QuoteWhat happens in Feb, does she resurrect and ascend to heaven or something?  Do we get special commemorative chocolate eggs?

She will break free-ee

Butchers Blind

They've photoshopped her hands on the front of the Daily M*il


Cuellar

QuoteThey've photoshopped her hands on the front of the Daily M*il


Quote from: Mr Banlon on November 18, 2021, 02:35:11 AM

The US version of Closer magazine has decided that she should die as soon as possible.


imitationleather

Reminds me of when the Jade Goody tribute mags hit the stands before she'd actually died.

I wonder if she had time to look through them herself.

H-O-W-L

To be fair (I believe it was Brooker that said it) those Jade tribute mags were done by Jade (at least, presumed within a reasonable degree of doubt) on a license/agreement sort of thing to ensure her funeral costs were covered (also why all the celeb grot mags were at her funeral) and to ensure a substantial leftover sum for her children in future.

JamesTC

Feel like shit, just want to improve my bone density.

Johnny Foreigner

Oh, I've finally got it. 'Die Queen', as though it were the English verb. That took a while...

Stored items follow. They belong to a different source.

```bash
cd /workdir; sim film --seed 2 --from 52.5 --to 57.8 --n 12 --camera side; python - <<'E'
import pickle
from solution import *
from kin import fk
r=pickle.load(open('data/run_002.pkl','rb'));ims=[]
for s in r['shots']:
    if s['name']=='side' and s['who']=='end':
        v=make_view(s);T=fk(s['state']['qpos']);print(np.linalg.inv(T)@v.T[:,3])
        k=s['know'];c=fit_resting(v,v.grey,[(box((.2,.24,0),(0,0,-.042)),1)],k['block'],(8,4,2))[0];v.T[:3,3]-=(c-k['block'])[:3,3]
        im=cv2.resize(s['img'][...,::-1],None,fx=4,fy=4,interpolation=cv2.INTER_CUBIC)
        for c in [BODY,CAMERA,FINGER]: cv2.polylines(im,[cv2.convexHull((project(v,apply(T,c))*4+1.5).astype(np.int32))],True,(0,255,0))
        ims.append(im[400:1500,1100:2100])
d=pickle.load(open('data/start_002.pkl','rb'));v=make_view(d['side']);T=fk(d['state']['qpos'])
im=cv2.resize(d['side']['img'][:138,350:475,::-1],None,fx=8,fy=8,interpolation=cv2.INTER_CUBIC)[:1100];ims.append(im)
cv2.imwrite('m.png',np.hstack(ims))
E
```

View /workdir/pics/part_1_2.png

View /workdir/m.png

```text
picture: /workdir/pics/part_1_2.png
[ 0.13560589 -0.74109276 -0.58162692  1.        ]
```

Der Spiegel is excellent; I used to read it every week. Well-researched, lengthy articles on politics, science, history. Well-informed, slightly left of centre but objective, written in immaculate German. They also regularly enclose an accompanying DVD with a documentary. In terms of quality, neither The New Statesman nor The Economist comes near it.

Pink Gregory

Quote from: JamesTC on November 19, 2021, 02:43:48 PMFeel like shit, just want to improve my bone density.

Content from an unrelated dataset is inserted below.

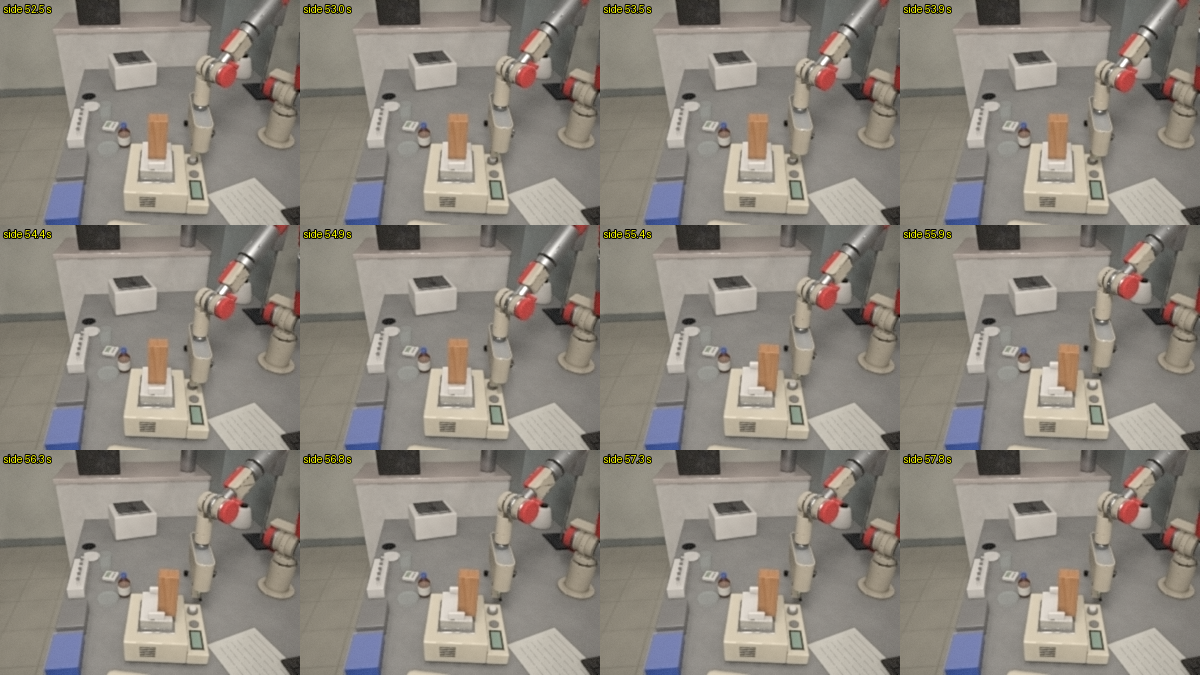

Yeah man, just want to be really fuckin heavy.  Like *weighty*.  Big solid ass bones. 



TrenterPercenter

AIBU to think that because we have been paying the Queens wages all this time that when she dies everyone should get a tiny morsel of her body to eat? just so we can ingest her greatness and become slightly more royal ourselves.

Video Game Fan 2000

I think we should get a six foot tall jam jar, put her inside and then...

Rich Uncle Skeleton


Mr Banlon


Dex Sawash


peanutbutter

Is the February date just so they can wheel her out looking terrible on Christmas Day and everyone will just be surprised she looks not quite dead? It'd be a solid way of reducing scrutiny on her looking like shit from here on out.

Video Game Fan 2000

I hope she frenches the Pope on Christmas Day.

Blue Jam

Princess Eugenics and Zara Tindall are doing a joint christening for their nippers tomorrow and apparently the CoD is determined to attend:

https://www.standard.co.uk/news/uk/queen-expected-attend-double-royal-christening-princess-eugenie-zara-tindall-b967332.html

Expecting another cancellation due to a "sprain" here.

jobotic

So when she finally does cark it I wonder if it will be the beginning of the end for the monarchy.

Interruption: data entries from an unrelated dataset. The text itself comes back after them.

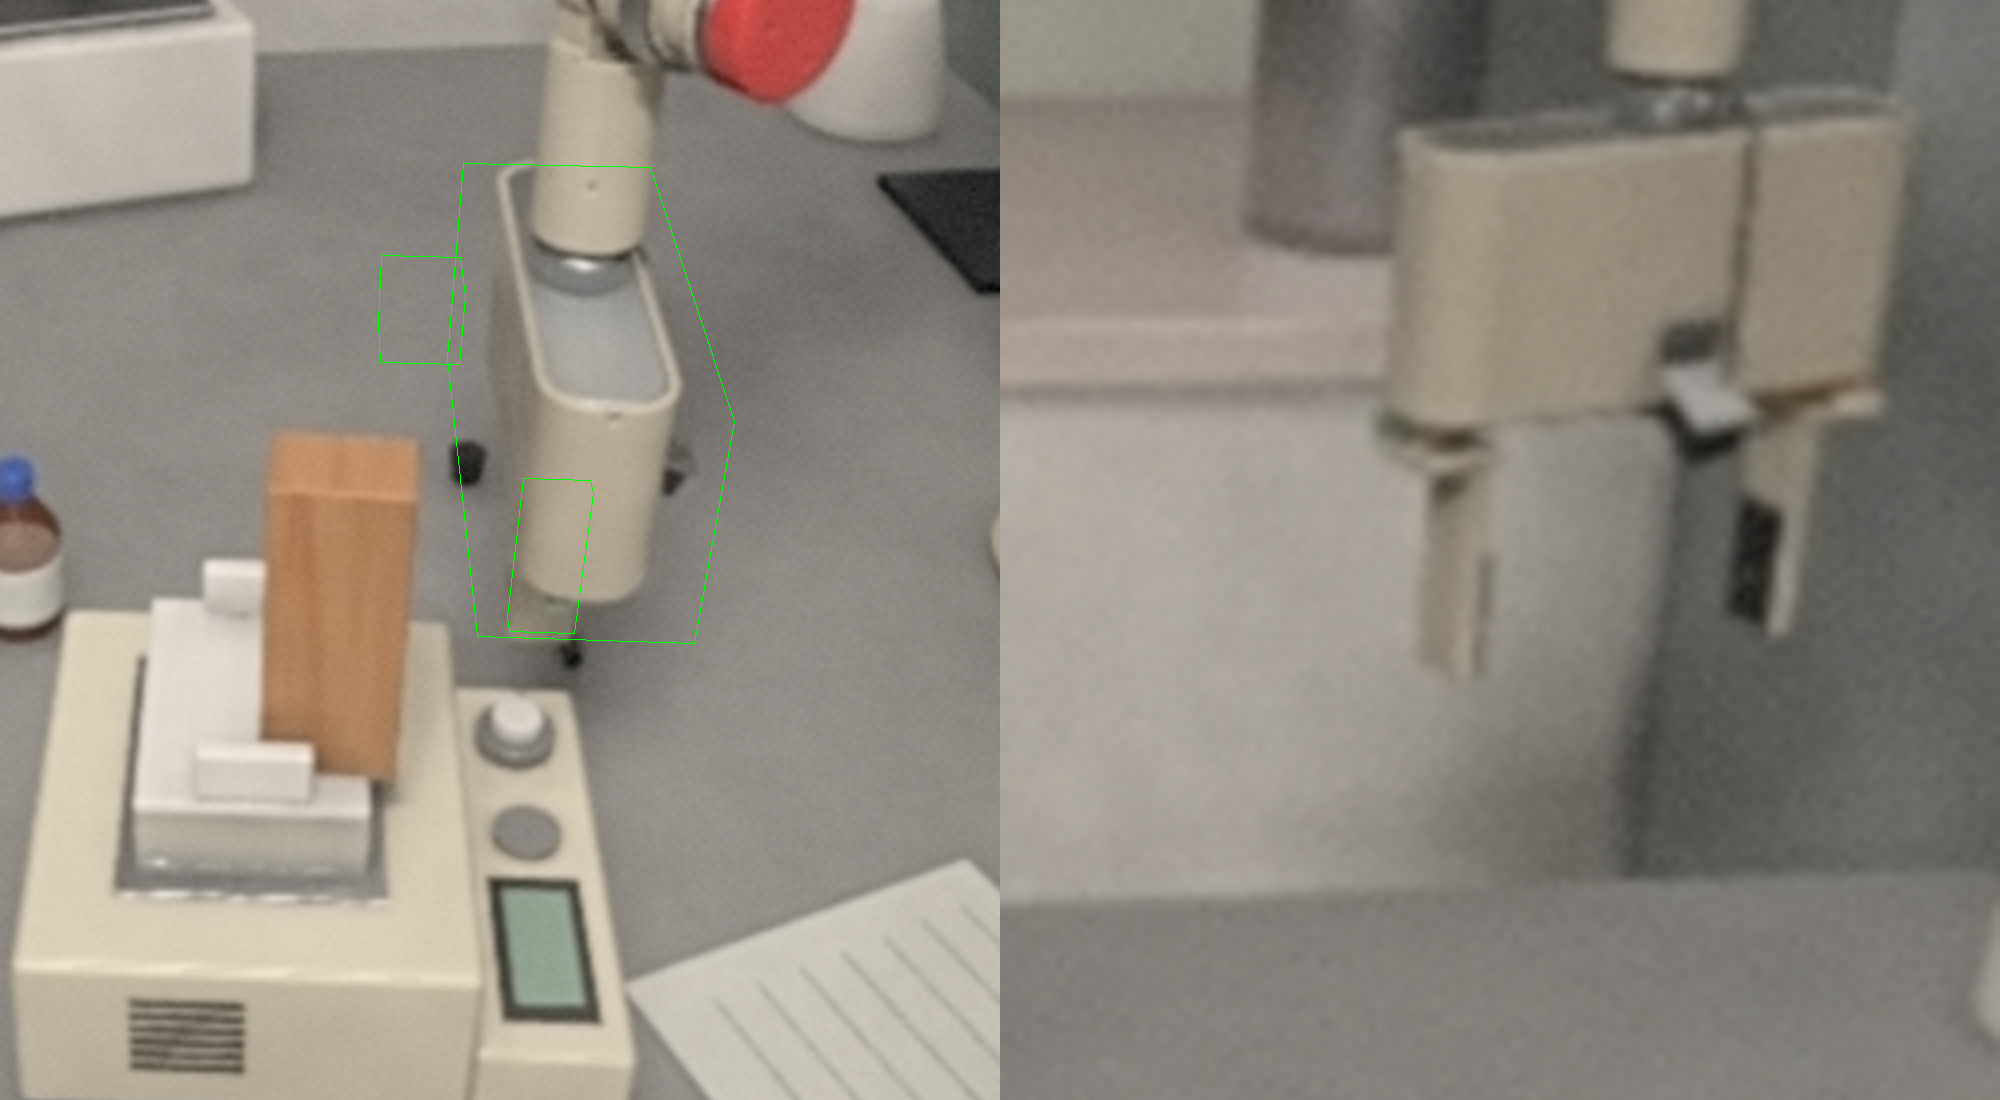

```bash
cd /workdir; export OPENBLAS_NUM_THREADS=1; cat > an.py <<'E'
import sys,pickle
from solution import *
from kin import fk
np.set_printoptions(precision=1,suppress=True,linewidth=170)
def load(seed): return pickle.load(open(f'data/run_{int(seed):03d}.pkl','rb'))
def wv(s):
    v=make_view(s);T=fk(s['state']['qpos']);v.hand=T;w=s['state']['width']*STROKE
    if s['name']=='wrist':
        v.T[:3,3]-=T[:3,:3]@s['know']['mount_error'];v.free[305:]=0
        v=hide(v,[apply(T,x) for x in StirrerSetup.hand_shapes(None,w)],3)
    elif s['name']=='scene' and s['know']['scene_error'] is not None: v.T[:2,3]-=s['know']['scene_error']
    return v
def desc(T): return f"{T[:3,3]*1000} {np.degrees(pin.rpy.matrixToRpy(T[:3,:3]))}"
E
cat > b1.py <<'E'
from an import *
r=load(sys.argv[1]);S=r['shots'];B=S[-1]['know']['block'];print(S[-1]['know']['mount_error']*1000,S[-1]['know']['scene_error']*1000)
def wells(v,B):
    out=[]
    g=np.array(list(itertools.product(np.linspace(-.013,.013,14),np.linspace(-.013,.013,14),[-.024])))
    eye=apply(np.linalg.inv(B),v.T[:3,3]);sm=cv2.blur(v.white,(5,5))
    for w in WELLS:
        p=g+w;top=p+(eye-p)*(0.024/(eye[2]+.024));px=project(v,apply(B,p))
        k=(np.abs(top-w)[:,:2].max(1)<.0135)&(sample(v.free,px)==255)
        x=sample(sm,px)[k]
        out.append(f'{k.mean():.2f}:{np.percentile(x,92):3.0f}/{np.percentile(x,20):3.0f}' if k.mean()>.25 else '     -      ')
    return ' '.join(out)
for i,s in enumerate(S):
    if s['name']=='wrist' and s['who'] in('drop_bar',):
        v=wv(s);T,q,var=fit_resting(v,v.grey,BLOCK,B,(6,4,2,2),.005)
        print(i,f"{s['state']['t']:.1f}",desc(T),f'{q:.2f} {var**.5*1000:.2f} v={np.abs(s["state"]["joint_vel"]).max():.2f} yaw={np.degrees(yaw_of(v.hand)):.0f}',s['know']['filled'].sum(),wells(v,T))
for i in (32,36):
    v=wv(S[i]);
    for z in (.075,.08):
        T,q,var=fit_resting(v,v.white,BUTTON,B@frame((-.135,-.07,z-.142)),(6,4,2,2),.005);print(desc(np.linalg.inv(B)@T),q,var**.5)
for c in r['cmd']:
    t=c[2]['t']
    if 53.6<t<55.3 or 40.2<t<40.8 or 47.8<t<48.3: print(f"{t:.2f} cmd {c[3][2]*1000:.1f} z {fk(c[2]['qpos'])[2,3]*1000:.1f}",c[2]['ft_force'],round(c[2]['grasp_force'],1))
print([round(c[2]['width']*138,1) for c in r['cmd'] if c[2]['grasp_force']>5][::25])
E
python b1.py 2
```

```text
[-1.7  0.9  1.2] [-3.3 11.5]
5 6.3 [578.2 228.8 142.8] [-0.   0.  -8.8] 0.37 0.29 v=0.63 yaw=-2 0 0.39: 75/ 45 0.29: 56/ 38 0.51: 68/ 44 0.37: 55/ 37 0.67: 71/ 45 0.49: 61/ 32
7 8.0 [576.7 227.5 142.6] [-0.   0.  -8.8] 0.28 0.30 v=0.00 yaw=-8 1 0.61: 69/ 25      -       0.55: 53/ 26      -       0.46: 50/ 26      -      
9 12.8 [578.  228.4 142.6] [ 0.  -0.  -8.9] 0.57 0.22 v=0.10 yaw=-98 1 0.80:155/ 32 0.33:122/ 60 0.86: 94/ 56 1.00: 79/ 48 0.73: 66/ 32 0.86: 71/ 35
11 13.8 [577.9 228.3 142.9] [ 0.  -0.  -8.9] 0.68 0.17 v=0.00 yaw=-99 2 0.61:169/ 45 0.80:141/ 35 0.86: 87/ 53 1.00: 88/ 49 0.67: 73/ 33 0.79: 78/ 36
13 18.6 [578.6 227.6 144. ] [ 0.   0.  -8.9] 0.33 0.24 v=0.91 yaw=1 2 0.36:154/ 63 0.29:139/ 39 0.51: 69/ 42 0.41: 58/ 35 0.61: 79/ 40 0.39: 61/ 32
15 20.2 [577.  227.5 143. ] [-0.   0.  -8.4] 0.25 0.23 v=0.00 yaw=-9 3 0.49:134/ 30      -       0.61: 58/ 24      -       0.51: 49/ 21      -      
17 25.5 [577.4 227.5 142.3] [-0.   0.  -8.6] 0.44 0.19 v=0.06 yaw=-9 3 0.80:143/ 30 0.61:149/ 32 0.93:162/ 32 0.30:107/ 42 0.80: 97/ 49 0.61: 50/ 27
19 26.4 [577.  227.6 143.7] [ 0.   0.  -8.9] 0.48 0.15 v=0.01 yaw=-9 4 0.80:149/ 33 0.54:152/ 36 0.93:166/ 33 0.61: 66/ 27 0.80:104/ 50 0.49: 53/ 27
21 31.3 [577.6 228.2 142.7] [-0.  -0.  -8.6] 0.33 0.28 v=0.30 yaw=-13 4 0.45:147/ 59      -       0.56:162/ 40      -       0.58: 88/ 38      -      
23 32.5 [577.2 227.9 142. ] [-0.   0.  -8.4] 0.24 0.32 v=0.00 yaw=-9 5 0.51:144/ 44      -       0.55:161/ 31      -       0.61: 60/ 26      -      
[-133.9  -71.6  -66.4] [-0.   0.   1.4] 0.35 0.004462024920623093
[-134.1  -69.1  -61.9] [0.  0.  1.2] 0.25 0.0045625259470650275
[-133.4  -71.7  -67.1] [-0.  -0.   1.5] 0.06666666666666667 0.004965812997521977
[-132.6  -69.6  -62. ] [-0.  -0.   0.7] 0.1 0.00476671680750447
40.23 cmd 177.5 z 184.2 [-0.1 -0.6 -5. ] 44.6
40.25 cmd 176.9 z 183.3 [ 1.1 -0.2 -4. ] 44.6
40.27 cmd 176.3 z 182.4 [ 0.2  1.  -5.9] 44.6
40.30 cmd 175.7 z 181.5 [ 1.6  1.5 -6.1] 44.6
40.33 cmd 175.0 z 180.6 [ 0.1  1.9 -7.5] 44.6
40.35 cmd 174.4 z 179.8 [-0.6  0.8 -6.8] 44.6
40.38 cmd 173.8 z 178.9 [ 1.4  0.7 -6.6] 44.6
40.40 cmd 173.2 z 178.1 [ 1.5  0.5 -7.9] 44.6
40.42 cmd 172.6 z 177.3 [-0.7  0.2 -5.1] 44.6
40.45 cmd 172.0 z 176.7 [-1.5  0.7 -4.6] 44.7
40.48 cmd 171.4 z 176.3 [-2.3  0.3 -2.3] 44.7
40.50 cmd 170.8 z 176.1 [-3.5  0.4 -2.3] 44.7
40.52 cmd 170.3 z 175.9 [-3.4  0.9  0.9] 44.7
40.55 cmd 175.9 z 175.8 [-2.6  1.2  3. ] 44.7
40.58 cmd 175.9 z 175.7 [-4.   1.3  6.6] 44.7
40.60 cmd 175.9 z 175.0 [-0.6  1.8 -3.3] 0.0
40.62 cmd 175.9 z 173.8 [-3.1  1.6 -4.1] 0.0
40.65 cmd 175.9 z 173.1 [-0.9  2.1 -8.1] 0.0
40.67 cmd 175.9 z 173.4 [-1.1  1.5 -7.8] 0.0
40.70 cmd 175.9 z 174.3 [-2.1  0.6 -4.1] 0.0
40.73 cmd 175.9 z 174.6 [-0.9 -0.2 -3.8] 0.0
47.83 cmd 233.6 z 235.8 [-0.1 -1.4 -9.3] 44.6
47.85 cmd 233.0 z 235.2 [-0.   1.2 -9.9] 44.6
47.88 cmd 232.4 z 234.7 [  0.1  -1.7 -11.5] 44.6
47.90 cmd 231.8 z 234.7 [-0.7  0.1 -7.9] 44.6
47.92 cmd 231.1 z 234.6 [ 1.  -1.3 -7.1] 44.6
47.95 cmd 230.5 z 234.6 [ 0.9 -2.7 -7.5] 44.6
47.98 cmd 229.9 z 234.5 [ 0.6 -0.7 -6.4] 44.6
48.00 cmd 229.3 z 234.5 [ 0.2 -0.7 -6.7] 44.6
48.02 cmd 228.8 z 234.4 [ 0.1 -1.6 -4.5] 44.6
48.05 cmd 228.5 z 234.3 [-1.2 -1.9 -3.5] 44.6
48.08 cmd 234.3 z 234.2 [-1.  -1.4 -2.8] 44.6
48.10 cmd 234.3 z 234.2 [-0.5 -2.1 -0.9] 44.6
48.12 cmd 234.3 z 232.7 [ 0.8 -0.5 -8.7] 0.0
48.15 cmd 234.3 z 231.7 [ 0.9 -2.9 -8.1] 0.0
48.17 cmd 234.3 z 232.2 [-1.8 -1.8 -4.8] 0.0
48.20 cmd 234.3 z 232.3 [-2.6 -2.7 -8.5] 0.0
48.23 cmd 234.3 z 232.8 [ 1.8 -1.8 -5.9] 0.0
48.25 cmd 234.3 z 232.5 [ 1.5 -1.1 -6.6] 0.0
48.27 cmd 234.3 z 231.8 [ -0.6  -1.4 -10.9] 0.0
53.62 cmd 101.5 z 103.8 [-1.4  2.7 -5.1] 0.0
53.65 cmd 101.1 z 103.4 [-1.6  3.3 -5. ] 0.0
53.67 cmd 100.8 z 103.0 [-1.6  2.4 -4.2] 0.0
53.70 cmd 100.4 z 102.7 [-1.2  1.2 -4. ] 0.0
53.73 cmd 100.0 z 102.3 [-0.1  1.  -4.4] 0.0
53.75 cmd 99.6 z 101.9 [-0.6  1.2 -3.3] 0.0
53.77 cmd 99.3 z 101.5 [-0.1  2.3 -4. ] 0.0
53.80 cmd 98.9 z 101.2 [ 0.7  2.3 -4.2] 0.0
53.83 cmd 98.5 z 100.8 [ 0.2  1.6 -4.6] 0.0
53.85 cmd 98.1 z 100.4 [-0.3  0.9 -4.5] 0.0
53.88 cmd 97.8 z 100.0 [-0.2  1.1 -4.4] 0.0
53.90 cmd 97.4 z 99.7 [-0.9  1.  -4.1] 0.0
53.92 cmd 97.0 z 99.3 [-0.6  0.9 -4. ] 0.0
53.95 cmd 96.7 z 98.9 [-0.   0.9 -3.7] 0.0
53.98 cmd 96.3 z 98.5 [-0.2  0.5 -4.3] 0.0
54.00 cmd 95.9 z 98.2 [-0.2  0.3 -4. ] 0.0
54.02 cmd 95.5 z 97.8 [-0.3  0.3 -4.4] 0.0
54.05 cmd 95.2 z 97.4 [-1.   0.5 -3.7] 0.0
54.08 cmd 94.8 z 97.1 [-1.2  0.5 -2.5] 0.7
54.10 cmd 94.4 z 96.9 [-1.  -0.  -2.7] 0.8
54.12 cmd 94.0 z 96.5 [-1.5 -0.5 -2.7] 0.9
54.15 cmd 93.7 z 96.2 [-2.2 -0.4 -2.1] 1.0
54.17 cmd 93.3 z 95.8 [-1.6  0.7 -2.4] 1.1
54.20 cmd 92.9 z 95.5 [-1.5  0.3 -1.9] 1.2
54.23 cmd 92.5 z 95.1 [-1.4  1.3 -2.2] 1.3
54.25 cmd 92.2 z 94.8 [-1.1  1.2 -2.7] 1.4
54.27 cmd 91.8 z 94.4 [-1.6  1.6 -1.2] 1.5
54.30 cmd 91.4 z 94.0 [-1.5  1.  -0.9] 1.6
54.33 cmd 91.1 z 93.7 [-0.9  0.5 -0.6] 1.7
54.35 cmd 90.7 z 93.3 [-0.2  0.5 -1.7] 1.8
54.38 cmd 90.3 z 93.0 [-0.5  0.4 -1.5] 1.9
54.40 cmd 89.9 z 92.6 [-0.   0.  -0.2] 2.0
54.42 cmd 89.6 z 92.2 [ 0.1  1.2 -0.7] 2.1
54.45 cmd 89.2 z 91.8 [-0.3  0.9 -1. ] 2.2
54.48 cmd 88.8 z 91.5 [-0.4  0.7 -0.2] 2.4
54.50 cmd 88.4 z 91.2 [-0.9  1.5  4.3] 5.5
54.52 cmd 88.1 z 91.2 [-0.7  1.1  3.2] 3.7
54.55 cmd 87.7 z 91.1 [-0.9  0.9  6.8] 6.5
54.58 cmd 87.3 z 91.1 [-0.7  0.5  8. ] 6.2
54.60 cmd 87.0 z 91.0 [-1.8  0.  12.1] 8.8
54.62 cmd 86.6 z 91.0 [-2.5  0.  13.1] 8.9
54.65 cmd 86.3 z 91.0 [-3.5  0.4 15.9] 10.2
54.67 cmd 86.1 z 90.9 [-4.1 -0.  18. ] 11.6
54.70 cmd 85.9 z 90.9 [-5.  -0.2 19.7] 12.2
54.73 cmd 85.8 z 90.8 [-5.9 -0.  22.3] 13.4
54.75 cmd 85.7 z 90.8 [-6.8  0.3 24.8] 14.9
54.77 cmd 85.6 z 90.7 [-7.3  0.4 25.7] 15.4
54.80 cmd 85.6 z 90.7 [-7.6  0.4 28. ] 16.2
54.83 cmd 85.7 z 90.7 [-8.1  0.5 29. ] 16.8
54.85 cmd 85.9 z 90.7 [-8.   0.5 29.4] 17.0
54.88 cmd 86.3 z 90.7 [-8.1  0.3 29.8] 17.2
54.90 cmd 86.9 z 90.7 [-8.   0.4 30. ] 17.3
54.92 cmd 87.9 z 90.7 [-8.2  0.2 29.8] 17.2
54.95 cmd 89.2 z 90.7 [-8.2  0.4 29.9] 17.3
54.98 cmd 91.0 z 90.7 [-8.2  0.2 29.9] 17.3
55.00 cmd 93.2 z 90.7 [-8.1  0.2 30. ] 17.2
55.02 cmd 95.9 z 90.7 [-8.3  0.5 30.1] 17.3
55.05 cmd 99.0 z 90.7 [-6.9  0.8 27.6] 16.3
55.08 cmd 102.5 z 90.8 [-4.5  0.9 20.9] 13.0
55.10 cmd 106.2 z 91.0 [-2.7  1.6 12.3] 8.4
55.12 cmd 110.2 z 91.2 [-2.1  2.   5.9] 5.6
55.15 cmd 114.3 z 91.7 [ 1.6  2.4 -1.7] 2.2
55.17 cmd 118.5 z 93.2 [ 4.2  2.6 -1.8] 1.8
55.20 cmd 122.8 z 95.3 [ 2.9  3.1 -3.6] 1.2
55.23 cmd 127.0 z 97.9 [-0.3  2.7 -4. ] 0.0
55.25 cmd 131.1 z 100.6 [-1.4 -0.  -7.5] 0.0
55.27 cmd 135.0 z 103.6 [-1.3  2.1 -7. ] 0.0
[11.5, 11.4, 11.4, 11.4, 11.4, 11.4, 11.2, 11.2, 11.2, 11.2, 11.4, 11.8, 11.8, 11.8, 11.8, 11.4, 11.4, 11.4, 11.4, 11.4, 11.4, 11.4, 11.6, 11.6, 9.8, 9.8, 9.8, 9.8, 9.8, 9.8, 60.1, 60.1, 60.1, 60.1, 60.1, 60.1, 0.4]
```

Otherwise sensible people seem to like and respect the greedy old cow, but no one feels that way about Charles, do they? And he's not even the worst in the crew. Will people feel so not bothered about chucking so much money their way?

Jack Shaftoe

Also, after the Queen, it's going to be (barring unforeseen events) a hundred years of balding middle-aged men by the time they get the crown: Charles, then William, then Bertie (? genuinely not sure if that's his name). It's not photogenic or interesting, which does matter.